Saya tidak berpikir itu akan menjadi niat pembuat undang-undang, dari mereka yang mengusulkan “solusi” seperti itu.
Pelarangan alkohol juga sepertinya bagus, sepertinya logis: Jika kita melarang alkohol, tidak ada yang akan minum lagi, jadi kita selesaikan masalah pemabuk. Sama halnya dengan merokok – sekali merokok dilarang di tempat umum, sekali kita melarang iklan rokok, itu saja, jumlah perokok akan turun drastis.
Tetapi apakah ada penelitian untuk membuktikan bahwa tindakan ini akan membawa efek yang diinginkan? Dalam kasus pelarangan tahun 20-an abad lalu, menurut saya tidak perlu lagi melihat “efek” menguntungkan apa yang kita miliki, tetapi pertanyaan tentang merokok tetap berlaku.
Tapi mari kita kembali ke bidang kita.
Kami bertanya pada diri sendiri apa efek tindakan semacam ini secara horizontal, di industri periklanan, real estat, di bidang olahraga, sponsor ?!
Adakah yang pernah melakukan studi dampak?
Mengenai inisiatif lain, yang menyangkut jarak, berapa banyak ruang permainan yang harus dipindahkan, atau bahkan dihapuskan, apa yang terjadi pada investasi dalam pengembangan ruang-ruang ini, apa yang terjadi pada ruang sewaan, pada karyawan, pada semua layanan terkait . Singkatnya, adakah yang tahu apa dampak sosial-ekonomi dari tindakan seperti itu? Tapi efeknya ke APBN, apa ya?
Negara dapat dan harus mengatur bagaimana kegiatan ekonomi yang dapat menghasilkan efek negatif dilakukan, tetapi tindakan pembatasan harus sesuai dengan tujuan yang dimaksudkan, dalam kasus kami perlindungan anak di bawah umur dan kategori rentan lainnya, dan proporsional dengan luasnya efek-efek ini. Selain itu, semua peraturan, terlepas dari bidang yang mereka undang, harus didasarkan pada studi yang membenarkan tindakan pembatasan dan penetapan kondisi khusus untuk melakukan kegiatan tersebut.

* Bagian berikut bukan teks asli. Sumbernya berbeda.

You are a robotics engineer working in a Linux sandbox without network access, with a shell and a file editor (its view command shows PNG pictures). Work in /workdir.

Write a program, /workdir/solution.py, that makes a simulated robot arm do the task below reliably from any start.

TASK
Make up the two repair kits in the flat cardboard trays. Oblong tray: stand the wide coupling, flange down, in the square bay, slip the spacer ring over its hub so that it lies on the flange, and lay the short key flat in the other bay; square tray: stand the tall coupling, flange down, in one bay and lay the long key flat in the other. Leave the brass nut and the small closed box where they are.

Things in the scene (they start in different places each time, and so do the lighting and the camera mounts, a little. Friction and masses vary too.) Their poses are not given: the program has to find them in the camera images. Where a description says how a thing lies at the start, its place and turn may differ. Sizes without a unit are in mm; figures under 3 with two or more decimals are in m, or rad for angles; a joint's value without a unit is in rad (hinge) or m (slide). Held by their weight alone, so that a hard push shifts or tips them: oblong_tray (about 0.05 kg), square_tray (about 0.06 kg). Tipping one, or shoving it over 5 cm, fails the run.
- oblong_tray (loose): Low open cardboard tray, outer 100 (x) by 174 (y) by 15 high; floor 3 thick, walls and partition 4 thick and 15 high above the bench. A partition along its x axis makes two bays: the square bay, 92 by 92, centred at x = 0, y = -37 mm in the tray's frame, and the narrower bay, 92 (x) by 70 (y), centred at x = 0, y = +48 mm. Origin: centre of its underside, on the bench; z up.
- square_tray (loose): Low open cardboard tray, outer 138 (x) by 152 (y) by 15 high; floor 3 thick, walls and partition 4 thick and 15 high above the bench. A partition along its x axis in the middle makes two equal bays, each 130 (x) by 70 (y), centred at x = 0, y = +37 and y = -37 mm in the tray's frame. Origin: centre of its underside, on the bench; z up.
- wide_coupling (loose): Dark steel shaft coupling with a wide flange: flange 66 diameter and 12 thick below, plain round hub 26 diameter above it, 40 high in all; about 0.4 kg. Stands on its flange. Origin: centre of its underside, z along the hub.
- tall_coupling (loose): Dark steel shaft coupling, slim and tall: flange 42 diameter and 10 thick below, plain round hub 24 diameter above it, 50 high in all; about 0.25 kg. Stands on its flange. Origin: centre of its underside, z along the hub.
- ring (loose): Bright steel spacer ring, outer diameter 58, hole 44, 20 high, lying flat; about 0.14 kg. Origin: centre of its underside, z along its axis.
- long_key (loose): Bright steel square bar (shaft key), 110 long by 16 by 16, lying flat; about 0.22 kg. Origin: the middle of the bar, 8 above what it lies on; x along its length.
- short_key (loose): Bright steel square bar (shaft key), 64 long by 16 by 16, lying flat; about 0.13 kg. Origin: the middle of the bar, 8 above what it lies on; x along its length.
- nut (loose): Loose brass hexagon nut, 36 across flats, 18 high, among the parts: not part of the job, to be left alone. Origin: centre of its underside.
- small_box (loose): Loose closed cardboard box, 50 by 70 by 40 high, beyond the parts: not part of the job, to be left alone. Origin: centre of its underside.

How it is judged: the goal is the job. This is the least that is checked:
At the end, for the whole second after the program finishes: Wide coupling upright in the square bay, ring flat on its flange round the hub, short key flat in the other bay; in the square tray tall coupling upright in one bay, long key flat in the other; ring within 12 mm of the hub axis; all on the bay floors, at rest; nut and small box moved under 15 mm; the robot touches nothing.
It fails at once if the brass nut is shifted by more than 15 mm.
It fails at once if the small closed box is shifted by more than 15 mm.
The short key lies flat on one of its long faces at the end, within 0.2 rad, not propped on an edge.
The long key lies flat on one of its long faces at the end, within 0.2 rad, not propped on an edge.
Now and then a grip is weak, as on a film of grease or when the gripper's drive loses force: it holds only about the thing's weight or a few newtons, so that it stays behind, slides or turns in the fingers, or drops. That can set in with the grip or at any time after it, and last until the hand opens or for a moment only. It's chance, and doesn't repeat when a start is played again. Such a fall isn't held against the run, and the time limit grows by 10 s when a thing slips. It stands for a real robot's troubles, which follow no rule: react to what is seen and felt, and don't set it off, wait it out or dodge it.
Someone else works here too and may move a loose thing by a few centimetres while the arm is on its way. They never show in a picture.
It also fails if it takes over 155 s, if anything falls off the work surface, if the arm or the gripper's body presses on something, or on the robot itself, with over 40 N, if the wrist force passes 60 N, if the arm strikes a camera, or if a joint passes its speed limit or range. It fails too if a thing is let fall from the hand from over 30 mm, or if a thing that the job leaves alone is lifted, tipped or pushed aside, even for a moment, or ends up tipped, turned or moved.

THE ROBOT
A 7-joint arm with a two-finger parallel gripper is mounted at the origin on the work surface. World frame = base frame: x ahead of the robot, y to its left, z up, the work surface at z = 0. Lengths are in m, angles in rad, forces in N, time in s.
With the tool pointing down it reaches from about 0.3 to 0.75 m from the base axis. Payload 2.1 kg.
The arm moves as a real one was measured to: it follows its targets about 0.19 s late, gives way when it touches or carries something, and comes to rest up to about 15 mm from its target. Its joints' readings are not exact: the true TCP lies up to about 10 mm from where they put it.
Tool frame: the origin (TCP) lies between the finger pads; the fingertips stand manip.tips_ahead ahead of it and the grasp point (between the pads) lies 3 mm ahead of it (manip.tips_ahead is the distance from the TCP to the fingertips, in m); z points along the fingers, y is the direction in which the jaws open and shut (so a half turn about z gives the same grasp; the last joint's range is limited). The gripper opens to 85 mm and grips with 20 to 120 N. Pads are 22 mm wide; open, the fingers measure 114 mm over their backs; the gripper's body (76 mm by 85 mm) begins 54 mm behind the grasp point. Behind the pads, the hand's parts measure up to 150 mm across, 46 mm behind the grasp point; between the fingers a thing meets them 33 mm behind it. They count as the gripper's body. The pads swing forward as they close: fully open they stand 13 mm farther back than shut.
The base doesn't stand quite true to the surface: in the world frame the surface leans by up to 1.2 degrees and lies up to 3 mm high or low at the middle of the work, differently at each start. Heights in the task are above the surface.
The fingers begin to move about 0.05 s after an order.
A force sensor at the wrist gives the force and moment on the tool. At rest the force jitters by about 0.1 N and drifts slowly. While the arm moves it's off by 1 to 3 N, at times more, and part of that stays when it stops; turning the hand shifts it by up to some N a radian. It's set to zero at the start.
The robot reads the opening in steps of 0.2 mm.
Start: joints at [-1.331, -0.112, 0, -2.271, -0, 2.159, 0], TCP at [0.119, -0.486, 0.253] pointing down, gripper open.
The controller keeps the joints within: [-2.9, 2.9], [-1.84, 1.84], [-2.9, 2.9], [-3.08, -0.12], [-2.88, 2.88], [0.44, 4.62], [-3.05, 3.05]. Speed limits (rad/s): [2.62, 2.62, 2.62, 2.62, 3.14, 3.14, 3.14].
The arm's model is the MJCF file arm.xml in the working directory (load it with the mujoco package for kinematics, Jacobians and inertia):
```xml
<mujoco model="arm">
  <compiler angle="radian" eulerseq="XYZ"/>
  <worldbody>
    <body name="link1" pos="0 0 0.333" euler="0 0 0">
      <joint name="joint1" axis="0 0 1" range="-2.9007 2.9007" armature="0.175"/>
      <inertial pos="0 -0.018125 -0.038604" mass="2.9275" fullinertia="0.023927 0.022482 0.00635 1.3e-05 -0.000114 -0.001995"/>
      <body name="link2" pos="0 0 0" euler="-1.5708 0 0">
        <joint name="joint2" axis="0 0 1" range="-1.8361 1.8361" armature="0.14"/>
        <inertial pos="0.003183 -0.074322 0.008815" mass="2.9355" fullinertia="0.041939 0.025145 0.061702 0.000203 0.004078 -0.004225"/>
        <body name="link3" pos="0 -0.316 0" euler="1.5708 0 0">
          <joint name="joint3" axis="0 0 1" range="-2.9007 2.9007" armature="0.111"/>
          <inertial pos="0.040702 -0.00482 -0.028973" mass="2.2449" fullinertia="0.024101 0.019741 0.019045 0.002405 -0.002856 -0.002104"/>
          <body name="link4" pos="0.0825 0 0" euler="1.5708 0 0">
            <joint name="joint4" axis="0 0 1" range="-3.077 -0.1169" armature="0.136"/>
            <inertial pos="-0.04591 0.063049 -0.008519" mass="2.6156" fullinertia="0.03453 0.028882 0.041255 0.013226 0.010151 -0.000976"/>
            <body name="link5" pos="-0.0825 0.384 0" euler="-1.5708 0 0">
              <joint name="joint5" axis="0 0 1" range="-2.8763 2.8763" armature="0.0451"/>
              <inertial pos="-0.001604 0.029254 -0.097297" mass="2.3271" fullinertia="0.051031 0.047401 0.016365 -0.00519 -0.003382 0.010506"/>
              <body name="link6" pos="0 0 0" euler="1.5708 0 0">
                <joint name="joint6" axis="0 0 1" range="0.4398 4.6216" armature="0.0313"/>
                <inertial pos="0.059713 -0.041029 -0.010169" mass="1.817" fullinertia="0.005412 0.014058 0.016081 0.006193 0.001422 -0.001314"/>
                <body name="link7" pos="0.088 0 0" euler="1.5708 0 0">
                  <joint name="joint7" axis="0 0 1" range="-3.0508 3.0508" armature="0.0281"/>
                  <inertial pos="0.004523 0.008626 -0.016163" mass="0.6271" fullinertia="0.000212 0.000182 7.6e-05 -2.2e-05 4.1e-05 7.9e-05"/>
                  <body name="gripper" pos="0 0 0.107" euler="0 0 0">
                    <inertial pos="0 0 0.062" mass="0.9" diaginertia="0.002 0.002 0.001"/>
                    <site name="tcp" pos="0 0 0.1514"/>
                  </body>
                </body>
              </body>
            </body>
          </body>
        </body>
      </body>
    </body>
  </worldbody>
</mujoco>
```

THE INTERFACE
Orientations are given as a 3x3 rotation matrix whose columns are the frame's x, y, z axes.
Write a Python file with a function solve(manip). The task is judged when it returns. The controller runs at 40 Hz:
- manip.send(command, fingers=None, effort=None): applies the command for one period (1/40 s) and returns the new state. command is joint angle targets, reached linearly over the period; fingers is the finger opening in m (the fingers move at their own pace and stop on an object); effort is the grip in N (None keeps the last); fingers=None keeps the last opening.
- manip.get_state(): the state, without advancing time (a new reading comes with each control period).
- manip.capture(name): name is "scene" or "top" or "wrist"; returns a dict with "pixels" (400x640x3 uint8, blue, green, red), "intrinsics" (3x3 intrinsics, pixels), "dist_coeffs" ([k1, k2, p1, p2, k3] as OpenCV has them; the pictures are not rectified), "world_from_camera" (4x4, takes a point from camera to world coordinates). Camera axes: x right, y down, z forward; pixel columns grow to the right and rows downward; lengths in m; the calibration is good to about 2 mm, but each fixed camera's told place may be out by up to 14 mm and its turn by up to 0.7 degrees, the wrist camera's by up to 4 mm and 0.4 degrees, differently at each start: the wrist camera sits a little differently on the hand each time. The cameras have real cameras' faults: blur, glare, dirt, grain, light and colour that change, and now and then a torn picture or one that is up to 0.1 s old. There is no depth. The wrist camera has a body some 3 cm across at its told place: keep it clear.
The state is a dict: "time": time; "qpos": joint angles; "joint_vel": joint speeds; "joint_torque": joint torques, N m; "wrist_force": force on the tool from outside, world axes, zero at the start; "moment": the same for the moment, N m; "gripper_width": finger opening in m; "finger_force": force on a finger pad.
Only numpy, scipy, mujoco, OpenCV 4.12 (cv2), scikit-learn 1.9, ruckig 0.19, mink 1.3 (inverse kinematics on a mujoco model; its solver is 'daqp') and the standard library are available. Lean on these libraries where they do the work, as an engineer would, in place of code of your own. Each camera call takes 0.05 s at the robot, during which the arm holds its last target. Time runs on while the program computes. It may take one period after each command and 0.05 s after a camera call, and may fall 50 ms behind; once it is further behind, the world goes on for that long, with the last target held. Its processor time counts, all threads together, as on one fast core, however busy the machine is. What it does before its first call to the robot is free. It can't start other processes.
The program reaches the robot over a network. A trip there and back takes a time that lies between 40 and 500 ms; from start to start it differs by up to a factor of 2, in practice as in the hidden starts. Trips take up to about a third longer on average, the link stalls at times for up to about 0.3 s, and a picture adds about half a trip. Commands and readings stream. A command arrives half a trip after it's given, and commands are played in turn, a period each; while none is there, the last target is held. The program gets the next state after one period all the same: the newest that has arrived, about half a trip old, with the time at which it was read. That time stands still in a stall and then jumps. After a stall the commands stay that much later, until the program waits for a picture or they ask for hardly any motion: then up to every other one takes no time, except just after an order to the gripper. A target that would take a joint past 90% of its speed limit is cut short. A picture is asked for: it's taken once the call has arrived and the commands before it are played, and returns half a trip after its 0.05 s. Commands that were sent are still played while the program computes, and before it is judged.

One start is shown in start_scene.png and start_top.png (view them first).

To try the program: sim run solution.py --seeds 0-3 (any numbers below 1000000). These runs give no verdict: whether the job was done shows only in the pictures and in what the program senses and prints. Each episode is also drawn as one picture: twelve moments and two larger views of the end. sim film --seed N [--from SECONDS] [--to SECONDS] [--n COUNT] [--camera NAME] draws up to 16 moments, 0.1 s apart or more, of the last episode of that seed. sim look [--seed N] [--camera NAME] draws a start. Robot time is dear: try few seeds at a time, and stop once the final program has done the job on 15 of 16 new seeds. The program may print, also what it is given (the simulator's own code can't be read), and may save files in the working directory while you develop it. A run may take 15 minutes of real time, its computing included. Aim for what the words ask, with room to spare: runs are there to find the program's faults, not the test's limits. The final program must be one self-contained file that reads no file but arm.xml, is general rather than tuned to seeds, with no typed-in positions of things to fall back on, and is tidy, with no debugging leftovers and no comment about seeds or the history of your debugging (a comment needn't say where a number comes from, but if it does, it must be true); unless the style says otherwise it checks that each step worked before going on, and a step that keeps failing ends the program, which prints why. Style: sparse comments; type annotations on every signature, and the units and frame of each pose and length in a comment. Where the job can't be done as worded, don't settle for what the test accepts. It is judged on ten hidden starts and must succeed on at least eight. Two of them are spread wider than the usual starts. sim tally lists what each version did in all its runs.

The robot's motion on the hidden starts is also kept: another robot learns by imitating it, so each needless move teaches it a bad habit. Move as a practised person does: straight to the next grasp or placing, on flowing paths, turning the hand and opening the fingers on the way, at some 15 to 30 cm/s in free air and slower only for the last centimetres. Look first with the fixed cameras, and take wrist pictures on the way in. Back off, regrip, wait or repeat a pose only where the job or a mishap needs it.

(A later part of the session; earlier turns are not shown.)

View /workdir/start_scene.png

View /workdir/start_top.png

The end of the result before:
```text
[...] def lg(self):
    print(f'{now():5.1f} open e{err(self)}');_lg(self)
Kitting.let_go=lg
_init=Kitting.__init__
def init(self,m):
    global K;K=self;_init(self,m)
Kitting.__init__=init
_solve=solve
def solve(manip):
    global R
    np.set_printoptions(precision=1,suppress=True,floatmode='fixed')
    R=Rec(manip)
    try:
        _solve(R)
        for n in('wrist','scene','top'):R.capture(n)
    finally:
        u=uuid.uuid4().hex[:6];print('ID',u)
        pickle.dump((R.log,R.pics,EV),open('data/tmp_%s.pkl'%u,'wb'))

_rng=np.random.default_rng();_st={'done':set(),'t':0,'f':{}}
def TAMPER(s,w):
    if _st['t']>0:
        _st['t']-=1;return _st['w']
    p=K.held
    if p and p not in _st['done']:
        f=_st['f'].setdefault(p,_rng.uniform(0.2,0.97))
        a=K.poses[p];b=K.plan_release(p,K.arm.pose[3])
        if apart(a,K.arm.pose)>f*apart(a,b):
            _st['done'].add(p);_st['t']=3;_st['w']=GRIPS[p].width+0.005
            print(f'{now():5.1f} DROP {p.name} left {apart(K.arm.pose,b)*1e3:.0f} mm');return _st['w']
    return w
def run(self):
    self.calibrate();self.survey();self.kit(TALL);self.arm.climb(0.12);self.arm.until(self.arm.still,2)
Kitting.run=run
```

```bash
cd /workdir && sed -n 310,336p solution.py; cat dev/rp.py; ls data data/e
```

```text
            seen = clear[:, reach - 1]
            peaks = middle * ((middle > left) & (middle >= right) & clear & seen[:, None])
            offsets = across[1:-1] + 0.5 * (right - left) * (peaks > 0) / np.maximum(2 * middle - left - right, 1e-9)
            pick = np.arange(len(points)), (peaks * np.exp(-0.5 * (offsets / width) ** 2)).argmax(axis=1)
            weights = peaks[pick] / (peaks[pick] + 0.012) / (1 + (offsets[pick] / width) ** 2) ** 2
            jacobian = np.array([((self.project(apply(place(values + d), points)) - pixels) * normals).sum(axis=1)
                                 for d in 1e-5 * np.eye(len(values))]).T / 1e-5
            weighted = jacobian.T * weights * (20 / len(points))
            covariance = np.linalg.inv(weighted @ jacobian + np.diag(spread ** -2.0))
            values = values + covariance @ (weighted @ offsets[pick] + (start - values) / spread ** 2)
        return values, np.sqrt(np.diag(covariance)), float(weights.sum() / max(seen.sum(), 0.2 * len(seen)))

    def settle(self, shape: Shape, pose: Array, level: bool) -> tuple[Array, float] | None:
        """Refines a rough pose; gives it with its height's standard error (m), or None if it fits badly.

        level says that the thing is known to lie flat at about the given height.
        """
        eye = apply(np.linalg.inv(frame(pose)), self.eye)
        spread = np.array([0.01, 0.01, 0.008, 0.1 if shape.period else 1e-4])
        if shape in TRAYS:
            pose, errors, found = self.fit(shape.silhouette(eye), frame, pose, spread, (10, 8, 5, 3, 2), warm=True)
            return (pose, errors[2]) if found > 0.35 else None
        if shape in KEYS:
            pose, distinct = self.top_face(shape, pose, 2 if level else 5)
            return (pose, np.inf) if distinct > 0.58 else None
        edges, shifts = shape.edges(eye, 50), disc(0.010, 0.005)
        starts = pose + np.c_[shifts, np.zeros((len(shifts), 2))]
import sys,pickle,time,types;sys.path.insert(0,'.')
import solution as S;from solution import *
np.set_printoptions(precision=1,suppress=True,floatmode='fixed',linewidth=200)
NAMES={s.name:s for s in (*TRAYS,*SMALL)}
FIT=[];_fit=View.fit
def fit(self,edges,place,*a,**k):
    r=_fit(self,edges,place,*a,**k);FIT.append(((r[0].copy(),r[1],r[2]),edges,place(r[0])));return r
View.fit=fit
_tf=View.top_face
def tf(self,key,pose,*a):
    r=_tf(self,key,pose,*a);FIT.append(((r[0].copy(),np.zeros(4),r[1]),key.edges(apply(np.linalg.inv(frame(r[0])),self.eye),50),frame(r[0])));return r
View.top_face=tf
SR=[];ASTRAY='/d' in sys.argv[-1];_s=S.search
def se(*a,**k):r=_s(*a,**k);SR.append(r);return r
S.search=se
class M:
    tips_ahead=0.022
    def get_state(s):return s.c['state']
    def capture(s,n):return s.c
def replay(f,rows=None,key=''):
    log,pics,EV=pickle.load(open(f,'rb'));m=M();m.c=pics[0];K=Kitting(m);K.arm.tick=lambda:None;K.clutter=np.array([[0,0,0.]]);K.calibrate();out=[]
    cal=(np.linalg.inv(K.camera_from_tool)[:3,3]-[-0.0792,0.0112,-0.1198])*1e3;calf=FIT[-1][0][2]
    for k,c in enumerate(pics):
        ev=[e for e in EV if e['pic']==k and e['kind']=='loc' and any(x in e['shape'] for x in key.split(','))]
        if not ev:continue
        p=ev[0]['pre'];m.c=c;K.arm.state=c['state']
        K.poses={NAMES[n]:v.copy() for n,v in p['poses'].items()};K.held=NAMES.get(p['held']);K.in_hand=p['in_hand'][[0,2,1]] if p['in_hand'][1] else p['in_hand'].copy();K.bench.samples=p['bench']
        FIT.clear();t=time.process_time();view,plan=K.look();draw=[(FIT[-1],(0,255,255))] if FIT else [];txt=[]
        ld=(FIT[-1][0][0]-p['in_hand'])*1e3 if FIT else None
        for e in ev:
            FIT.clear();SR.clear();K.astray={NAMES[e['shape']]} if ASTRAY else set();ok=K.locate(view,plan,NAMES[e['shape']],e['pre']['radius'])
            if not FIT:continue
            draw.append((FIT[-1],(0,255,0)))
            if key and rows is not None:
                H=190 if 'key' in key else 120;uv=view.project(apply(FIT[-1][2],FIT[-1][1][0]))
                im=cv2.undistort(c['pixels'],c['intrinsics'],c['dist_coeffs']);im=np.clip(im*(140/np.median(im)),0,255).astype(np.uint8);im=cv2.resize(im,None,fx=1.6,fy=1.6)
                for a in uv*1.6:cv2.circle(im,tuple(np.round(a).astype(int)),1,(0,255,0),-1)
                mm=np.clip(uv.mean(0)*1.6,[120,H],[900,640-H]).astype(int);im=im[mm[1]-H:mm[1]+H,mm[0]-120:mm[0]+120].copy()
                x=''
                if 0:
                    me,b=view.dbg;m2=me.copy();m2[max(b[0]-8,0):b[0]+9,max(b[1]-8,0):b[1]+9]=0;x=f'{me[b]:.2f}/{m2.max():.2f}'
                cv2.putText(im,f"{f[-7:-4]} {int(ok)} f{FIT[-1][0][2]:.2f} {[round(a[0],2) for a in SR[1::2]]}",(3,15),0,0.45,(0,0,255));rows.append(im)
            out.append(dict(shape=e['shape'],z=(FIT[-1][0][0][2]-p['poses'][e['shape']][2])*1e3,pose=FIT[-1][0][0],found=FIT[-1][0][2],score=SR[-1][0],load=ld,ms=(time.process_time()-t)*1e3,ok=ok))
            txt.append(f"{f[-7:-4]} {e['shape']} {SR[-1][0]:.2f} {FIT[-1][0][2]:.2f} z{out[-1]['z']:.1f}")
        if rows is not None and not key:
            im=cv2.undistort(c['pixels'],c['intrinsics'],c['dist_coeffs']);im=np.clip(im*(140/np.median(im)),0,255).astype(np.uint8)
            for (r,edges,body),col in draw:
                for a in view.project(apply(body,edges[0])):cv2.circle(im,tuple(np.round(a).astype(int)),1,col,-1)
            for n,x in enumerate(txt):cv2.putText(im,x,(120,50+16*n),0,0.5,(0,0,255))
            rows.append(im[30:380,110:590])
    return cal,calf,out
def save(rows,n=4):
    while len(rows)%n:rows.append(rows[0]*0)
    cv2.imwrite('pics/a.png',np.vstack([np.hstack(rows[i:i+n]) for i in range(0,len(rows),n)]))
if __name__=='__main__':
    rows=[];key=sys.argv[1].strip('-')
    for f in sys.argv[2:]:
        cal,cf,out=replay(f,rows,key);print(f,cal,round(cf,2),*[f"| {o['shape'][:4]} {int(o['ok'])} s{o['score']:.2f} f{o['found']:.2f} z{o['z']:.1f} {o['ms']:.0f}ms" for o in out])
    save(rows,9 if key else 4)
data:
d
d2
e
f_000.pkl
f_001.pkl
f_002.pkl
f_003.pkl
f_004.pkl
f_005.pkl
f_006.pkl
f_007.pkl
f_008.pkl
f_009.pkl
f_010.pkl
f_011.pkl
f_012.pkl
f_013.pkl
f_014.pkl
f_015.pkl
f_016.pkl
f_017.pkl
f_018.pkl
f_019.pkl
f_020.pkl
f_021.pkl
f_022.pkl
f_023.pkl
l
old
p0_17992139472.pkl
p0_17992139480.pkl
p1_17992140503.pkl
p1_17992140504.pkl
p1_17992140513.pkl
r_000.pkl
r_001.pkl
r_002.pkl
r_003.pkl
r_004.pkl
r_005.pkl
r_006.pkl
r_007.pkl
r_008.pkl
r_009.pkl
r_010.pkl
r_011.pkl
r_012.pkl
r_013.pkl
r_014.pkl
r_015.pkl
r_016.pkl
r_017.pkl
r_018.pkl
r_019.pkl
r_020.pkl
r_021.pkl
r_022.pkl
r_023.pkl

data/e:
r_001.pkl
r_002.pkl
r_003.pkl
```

Plus kita harus dapat menilai efek dari tindakan pembatasan ini. Kalau tidak, semuanya menjadi sewenang-wenang, subyektif, tanpa dasar rasional.
Sebagai penutup, saya mengajak dialog, debat, agar meski dengan niat baik, kita tidak lebih banyak merugikan daripada kebaikan.
Perjudian telah menjadi bagian dari masyarakat sejak zaman kuno, baik itu dilegalkan atau tidak. Tapi itu ribuan kali lebih disukai daripada peraturan yang berlaku dan adil, daripada obat mujarab seperti “larangan”.